Example Middle and High School Events to Build Community: 

⭐  Career showcase events featuring parents and their professions—think of a science fair where parents are the display, and students explain their profession

⭐  Life skills competitions—where students and parents team up to change a tire, make a snack, offer first aid, apply to vote, plan a purchase, etc. Engaging parents and students with life after school is practical and relevant.

⭐  Topical events that focus on identified needs in the school community, such as financial aid applications, college selection, workforce planning, educational technology, personal wellness—whatever the community identifies as an interest is potential for a topical gathering.

⭐  All types of talent shows or competitions. Parent-student games, concerts, projects, and adventures all have proven appeal.

At all these events foster intrinsic involvement, but strategic school leaders can double the effectiveness by using the events to foster follow-up communications. Using postcard surveys, exit tickets, one-on-one conversations, and large group polling are strategies that can turn even the most lighthearted event into a source of information and further involvement.

When schools have done a great job of planning for the family life cycle, and if they are engaged in real conversations with many parents, they will be able to plan and host events that parents want to attend. The three steps work together to form a robust culture of family involvement.

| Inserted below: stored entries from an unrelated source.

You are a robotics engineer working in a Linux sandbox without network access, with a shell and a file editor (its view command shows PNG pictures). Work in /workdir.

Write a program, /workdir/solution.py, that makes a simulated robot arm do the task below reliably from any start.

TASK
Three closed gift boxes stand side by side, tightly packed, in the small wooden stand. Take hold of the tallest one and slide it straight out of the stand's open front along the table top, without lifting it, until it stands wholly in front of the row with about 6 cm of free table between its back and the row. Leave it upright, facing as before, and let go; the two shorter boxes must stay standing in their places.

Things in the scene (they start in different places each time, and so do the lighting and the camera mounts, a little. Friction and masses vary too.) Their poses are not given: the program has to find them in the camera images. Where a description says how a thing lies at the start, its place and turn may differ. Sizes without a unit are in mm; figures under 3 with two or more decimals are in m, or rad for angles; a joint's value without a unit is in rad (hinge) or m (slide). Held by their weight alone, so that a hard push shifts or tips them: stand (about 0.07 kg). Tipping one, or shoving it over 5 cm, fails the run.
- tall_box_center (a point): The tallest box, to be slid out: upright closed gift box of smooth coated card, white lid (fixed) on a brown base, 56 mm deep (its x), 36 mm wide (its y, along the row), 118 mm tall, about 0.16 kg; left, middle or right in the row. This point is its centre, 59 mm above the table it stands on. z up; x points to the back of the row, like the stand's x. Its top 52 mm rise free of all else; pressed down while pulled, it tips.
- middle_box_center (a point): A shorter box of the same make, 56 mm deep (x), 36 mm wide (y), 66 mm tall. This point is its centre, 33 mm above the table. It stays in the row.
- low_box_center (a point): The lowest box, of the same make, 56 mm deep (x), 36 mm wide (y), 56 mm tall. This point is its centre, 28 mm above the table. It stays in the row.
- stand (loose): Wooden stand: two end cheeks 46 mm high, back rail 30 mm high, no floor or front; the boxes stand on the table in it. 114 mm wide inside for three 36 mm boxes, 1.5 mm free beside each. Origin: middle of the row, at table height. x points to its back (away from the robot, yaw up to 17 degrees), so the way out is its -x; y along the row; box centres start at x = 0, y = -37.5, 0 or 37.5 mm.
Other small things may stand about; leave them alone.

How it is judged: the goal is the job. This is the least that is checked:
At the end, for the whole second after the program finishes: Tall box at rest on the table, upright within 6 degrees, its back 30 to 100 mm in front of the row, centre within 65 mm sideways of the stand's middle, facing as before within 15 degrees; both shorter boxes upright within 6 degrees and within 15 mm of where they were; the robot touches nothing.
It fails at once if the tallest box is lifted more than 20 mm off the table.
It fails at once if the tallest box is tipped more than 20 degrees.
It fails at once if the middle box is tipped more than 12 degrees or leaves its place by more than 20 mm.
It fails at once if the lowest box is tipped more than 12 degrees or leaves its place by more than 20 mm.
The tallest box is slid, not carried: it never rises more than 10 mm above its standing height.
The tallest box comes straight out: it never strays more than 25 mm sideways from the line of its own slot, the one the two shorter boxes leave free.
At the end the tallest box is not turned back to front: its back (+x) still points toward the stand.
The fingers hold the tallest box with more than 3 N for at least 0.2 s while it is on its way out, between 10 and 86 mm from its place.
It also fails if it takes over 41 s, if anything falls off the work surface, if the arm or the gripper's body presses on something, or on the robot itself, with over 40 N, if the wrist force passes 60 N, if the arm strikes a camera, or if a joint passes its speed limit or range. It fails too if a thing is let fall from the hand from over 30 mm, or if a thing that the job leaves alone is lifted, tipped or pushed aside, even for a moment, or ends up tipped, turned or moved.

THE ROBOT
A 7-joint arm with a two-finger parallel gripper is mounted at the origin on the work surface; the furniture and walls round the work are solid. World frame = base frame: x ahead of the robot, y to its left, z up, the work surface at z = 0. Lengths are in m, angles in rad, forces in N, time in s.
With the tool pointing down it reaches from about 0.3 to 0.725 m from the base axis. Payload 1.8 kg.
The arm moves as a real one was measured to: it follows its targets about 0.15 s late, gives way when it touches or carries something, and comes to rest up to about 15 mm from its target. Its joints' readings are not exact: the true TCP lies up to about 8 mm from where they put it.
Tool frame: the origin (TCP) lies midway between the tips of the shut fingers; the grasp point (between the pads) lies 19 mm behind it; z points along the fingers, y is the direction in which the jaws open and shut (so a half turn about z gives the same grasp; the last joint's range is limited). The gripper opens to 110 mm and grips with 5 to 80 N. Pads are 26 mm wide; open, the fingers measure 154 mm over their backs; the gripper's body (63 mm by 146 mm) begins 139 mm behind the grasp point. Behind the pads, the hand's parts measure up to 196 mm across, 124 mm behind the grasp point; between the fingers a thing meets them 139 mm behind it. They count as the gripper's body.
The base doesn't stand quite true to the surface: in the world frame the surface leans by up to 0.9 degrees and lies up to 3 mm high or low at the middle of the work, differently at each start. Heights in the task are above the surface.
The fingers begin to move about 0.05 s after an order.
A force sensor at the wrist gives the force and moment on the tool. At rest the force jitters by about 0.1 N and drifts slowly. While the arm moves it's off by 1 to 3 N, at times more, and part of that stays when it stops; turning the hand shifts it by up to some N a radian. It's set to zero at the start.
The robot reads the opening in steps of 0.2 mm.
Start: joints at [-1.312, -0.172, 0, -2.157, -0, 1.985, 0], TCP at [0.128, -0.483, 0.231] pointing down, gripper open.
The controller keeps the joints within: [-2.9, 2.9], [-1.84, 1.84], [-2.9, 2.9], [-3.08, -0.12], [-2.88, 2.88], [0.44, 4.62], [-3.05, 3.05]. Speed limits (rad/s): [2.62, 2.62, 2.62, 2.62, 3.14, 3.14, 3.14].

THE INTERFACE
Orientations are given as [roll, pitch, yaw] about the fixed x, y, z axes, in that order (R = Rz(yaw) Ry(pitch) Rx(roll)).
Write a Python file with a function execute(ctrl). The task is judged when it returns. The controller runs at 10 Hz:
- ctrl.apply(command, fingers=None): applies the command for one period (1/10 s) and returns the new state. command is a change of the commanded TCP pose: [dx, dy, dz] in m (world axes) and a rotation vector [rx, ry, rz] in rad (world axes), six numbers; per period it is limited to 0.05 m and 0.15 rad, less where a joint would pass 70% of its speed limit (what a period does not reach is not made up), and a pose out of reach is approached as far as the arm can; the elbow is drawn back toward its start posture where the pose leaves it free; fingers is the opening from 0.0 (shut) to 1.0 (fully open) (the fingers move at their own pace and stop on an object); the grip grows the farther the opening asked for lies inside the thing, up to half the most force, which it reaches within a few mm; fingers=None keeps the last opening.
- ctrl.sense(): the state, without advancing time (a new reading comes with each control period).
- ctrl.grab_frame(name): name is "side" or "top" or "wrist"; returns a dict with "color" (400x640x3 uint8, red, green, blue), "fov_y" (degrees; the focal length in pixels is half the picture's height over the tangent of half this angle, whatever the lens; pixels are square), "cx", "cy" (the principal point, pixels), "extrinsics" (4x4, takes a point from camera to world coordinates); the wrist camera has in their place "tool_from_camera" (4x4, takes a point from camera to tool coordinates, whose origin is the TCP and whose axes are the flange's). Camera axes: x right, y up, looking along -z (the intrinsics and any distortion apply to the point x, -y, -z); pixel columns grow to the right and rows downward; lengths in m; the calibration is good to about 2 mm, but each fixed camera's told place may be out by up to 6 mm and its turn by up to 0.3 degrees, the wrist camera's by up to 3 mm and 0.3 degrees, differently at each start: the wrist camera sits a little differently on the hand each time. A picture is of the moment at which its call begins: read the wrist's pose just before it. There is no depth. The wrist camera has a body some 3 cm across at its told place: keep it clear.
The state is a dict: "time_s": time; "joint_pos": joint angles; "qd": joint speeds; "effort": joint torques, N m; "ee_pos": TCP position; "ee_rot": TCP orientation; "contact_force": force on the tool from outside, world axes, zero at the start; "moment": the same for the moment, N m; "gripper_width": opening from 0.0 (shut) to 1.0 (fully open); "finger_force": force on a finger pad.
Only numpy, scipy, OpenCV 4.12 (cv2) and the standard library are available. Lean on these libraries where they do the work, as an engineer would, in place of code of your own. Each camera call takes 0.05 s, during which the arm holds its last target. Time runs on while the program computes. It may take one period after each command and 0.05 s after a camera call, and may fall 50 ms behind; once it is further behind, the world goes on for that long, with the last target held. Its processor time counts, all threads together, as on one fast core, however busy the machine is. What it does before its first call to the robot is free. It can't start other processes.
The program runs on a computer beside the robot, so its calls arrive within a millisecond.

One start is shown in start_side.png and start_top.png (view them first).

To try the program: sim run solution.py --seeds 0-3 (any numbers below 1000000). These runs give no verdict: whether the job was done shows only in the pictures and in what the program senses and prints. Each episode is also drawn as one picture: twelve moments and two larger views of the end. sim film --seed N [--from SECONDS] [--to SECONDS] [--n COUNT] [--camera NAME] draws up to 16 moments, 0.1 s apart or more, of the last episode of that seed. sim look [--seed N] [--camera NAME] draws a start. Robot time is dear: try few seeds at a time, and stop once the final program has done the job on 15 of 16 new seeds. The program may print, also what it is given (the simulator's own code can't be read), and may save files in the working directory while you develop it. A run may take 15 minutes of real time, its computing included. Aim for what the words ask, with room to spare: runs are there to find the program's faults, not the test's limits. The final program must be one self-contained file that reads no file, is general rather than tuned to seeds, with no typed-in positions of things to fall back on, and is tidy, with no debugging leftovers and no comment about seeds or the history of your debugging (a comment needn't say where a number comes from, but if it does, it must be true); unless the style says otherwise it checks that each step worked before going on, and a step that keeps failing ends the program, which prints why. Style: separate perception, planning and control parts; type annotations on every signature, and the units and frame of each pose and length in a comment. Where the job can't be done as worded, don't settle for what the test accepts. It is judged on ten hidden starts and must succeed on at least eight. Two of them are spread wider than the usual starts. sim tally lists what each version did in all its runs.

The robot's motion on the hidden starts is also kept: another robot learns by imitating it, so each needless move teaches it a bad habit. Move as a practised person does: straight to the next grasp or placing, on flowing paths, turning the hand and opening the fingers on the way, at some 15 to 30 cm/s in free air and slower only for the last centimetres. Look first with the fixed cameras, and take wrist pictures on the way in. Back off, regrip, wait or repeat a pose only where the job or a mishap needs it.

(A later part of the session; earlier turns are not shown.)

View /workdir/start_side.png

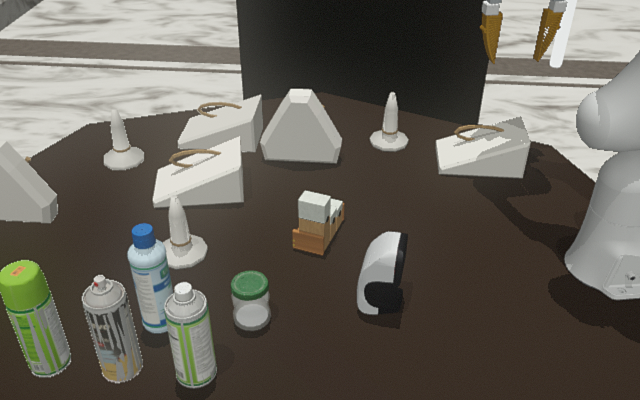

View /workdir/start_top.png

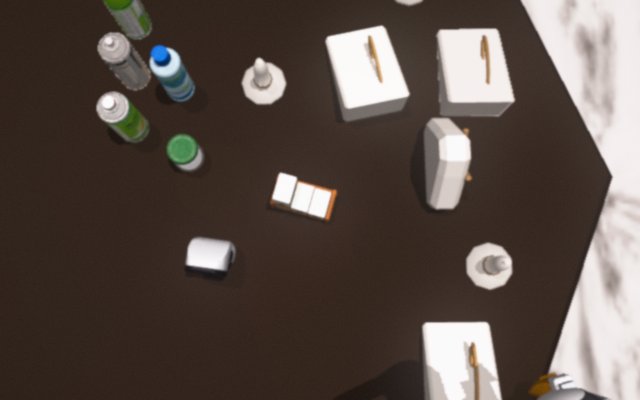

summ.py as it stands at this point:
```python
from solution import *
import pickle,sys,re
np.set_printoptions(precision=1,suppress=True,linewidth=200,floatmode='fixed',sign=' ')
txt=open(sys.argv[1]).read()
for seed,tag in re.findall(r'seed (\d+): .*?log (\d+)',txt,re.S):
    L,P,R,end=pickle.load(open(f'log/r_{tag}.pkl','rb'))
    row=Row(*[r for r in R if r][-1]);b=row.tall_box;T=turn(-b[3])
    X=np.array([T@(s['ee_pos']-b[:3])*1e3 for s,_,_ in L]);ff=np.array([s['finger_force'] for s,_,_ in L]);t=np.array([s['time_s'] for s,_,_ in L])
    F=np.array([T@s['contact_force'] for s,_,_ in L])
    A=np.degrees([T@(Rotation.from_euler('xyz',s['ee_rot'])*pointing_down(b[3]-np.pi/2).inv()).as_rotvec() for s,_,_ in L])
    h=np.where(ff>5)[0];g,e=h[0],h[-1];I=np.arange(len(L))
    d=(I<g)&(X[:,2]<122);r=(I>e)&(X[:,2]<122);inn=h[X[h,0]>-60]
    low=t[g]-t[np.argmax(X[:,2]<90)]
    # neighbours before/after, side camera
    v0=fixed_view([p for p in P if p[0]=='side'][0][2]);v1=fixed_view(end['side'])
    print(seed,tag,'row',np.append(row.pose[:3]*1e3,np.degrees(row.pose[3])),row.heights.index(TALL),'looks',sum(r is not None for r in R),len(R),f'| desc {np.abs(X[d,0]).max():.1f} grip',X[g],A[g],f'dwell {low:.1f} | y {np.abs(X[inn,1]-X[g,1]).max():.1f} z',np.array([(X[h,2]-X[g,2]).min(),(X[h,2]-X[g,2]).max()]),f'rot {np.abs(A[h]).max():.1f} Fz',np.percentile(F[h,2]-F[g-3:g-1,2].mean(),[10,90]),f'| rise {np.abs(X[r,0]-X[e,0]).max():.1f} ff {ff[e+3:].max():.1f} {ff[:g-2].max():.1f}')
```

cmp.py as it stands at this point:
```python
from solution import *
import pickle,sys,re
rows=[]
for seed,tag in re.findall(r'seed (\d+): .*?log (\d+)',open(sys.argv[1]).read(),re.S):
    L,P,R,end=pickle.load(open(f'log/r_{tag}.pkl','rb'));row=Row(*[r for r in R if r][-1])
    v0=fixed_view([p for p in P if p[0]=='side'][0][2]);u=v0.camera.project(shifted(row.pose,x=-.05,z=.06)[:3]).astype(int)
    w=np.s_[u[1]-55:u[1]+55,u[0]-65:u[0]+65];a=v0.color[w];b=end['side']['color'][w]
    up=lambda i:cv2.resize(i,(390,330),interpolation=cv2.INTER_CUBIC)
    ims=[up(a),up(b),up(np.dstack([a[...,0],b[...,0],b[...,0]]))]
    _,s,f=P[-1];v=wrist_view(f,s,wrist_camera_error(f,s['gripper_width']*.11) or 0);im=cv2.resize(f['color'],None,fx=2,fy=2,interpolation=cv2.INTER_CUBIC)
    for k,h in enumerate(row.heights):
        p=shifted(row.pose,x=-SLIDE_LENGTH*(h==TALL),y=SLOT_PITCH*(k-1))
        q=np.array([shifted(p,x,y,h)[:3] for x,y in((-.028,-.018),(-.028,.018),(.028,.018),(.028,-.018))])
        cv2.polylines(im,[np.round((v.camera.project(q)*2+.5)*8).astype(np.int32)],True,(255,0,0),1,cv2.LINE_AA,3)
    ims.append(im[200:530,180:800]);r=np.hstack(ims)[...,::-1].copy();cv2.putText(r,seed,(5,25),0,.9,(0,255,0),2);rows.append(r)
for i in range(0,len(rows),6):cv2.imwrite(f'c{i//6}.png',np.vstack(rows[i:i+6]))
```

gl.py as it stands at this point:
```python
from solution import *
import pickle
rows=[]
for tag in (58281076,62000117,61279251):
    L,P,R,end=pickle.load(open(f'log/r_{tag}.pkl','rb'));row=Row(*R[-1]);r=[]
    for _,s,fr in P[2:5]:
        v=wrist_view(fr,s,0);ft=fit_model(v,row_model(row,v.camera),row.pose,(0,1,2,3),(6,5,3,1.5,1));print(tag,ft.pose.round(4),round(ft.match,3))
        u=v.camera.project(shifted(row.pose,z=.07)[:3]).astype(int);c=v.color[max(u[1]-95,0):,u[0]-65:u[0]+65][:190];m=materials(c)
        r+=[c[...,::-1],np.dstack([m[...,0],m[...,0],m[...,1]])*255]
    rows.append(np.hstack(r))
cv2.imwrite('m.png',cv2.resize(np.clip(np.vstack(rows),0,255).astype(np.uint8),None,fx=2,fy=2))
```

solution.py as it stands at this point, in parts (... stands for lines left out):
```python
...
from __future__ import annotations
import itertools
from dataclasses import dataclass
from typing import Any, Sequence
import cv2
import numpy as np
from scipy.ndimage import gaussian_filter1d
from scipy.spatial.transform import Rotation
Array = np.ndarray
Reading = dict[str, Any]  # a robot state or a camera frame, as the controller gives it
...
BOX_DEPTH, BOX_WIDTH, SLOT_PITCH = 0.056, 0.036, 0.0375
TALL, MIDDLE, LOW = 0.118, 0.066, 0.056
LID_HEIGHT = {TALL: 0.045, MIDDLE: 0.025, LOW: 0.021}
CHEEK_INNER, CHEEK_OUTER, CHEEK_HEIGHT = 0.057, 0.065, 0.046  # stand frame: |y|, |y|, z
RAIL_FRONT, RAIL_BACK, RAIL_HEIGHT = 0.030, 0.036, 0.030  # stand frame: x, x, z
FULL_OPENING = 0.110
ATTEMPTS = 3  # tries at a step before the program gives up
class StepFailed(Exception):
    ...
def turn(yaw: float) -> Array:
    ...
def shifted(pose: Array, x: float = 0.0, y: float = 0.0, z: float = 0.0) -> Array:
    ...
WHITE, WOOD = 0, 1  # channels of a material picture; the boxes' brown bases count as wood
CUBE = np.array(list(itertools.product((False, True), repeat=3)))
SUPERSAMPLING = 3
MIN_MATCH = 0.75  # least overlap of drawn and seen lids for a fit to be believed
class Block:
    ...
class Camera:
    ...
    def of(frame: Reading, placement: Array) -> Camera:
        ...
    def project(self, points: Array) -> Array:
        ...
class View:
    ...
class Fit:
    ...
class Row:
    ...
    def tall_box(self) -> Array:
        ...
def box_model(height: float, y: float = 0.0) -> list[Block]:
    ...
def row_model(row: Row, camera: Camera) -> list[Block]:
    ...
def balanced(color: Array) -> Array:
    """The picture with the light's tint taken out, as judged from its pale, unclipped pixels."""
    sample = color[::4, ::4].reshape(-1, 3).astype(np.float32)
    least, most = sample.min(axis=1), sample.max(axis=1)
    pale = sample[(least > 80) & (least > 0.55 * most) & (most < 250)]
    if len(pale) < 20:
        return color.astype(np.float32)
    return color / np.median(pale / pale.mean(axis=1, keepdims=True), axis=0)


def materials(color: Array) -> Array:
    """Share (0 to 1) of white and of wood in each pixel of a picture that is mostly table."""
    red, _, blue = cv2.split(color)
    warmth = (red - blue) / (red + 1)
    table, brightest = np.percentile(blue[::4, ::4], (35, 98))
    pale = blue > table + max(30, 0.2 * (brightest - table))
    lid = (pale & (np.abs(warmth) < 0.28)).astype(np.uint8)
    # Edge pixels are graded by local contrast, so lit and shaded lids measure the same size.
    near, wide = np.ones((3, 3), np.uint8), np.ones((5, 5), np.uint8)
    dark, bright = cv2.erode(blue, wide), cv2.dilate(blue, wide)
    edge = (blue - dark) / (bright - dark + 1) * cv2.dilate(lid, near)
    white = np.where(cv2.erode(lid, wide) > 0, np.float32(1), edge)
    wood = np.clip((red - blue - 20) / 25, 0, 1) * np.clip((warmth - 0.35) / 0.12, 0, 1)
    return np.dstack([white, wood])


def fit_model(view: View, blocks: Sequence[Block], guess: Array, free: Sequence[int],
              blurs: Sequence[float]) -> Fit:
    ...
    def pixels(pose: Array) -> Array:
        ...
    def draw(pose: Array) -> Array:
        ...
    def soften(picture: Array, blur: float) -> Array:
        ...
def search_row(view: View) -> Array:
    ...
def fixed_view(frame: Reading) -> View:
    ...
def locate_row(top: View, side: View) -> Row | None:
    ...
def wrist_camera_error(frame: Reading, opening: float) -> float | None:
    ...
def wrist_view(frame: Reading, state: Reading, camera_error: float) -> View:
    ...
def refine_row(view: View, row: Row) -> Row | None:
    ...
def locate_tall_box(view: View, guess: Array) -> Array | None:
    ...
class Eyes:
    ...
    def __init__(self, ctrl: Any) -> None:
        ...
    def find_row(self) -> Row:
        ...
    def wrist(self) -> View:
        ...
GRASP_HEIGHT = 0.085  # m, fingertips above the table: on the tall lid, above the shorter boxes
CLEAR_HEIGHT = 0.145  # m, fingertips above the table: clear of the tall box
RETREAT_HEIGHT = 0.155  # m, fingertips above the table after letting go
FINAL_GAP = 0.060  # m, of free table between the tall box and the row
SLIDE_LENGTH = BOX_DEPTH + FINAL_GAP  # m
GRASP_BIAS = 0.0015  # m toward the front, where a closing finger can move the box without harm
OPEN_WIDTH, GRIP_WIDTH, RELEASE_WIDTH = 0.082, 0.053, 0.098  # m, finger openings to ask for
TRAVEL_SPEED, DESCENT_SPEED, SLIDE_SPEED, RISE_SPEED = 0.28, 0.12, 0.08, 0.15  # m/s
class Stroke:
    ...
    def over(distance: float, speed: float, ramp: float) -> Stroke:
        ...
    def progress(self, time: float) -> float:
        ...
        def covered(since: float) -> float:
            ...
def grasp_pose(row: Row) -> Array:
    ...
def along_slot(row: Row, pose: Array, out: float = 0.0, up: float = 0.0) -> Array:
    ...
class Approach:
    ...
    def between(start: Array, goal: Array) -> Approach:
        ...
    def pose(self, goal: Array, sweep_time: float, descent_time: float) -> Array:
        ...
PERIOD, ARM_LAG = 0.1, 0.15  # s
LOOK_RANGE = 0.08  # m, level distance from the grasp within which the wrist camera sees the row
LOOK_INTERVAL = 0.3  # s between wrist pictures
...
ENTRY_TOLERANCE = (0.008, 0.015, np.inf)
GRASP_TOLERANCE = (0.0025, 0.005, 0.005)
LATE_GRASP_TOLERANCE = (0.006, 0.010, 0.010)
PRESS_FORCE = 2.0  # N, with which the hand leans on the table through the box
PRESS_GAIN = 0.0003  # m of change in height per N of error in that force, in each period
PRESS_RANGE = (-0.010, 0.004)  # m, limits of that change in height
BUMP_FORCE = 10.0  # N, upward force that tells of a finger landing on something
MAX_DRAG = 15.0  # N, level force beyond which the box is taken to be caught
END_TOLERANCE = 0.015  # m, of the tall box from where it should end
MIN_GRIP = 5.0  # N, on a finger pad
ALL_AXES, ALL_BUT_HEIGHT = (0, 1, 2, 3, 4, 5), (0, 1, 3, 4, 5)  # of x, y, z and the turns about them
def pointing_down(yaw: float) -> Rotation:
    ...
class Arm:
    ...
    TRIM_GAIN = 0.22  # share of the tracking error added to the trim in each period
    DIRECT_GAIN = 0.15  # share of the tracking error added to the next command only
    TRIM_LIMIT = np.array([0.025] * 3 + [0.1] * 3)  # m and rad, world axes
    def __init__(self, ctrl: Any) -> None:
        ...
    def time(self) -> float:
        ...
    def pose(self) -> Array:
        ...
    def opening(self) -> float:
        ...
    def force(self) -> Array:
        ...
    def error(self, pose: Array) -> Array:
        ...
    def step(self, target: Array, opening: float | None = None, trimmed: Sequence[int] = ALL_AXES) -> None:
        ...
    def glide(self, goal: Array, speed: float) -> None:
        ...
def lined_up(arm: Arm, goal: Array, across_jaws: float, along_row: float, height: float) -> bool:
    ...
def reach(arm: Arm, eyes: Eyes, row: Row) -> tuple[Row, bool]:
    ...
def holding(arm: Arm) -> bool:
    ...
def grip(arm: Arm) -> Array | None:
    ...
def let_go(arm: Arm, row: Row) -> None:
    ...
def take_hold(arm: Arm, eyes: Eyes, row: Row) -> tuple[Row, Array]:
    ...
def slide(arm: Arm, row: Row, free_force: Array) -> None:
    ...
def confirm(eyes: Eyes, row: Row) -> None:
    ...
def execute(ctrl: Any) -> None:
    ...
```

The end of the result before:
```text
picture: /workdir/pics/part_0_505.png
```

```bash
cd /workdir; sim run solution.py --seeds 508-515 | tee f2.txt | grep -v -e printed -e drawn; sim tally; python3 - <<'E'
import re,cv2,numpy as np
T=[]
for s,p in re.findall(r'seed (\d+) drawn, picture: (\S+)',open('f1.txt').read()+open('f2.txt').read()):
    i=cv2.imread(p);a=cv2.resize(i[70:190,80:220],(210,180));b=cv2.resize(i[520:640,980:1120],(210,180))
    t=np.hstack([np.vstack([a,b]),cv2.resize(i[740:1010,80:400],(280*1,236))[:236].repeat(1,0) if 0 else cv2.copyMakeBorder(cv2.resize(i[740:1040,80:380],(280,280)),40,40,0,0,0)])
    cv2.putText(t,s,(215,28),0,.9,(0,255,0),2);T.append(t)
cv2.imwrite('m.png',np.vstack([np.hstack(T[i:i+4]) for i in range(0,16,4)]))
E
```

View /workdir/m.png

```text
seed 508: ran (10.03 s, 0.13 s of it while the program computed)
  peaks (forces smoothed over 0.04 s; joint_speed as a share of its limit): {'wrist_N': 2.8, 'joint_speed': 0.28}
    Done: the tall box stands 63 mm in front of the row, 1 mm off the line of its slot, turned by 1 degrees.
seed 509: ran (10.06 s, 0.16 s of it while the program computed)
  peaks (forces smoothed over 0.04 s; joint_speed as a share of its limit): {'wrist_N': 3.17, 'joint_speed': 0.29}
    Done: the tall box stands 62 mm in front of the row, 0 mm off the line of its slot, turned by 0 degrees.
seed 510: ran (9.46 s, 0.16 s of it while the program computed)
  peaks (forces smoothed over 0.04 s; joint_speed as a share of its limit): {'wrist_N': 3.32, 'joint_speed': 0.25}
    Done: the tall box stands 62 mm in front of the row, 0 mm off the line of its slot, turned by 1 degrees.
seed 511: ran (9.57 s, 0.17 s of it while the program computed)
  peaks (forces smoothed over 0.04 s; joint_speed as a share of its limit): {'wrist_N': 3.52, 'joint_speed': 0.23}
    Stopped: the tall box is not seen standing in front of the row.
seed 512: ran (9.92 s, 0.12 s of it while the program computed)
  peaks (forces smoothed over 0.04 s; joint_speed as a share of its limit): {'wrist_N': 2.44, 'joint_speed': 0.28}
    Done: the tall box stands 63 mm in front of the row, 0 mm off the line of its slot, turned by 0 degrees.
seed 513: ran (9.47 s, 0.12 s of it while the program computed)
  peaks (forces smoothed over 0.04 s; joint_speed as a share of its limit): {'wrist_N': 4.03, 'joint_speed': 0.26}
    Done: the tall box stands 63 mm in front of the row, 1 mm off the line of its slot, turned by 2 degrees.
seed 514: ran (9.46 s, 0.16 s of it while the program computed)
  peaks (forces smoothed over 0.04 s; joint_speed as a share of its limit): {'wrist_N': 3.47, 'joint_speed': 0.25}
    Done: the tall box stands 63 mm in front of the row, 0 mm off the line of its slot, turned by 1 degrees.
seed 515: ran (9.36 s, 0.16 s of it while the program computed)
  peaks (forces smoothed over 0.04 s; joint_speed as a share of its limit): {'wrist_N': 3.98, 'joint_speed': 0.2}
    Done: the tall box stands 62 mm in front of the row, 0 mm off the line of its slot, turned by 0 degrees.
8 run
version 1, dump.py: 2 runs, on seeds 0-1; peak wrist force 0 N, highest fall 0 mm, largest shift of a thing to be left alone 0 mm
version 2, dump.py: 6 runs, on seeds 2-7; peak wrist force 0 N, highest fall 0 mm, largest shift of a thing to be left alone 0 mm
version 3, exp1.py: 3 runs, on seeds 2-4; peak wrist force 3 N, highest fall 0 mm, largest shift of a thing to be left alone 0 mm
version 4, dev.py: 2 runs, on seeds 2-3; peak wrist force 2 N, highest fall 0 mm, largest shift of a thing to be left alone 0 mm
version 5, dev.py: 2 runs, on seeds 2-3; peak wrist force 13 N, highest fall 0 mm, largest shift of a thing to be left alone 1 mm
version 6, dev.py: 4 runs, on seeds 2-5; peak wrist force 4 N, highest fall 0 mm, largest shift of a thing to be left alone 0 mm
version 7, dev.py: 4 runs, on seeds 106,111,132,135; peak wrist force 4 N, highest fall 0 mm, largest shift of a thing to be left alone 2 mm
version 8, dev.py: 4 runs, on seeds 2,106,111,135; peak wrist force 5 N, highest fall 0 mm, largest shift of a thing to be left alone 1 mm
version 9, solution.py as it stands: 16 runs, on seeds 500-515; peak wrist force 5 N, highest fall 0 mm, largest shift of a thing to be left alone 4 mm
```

Actions Are Better Than Ideas

Role model schools with great involvement do not attract families because they have the best ideas or the most polished communications. Instead, they win families over because they try a lot of different strategies and keep what works. They ask a lot of different questions and pay attention to common responses. And, they host a series of events and track participation so they can do more of what’s working and be even more supportive of parent involvement. Like the idea of magic fuel or super speedy wifi, parental involvement seems too good to be true. But unlike those fantastical ideas, meaningful family involvement is real, and really worth pursuing.